12. The method of claim 1, wherein, The method further includes: Obtain the coordinate sequence of multiple lane lines; Extract the coordinate offset and offset features from each point in each lane line to the next point to generate the first training set; and The initial first network model is trained using the first training set to obtain the trained model.

13. The method of claim 2, wherein, The method further includes: Obtain a second training set, in which the training images are labeled with multiple lane lines and the coordinate offset of each point in each lane line to the next point; The initial second network model is trained using the second training set to obtain the trained model.

14. The method of claim 1, wherein, When the initial set of points includes multiple points, the multiple points are located on the same lane line, or the multiple points are distributed on multiple lane lines.

15. A lane line detection device characterized by comprising: include: The acquisition module is used to acquire images including lane lines; A processing module is used to determine an initial set of points in the image, the initial set of points being located on lane lines in the image; Extract the positional features of at least one point in the initial point set; The positional features of the at least one point are processed using a pre-trained first network model to obtain the trend information of the corresponding lane line, and a target lane line containing the initial point set is generated based on the trend information.
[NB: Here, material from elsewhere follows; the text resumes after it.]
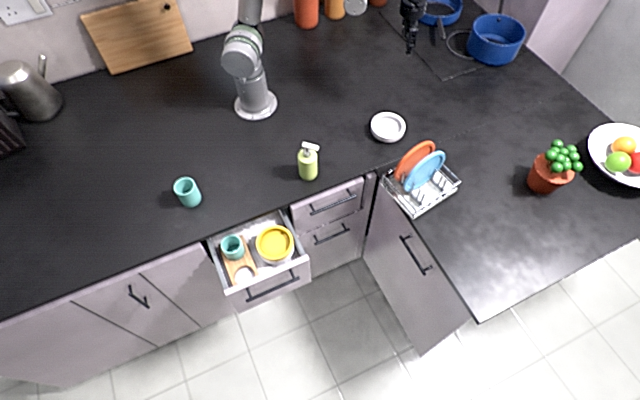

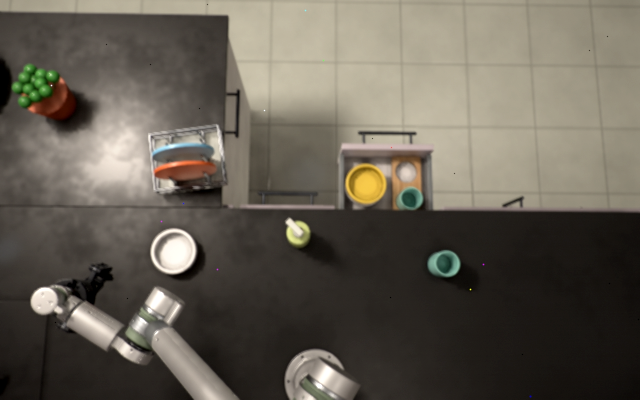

The first network model includes a first network branch and a second network branch; The first network branch is used to predict the trend information of the corresponding lane line from the first direction; The second network branch is used to predict the trend information of the corresponding lane line from the second direction; The first direction is opposite to the second direction.

16. An electronic device, comprising: include: A memory and a processor, wherein the processor is connected to the memory; The memory is used to store programs; The processor is configured to invoke a program stored in the memory to execute the method as described in any one of claims 1-14.

17. A storage medium, characterized by It stores a computer program, which, when executed by a processor, performs the method as described in any one of claims 1-14.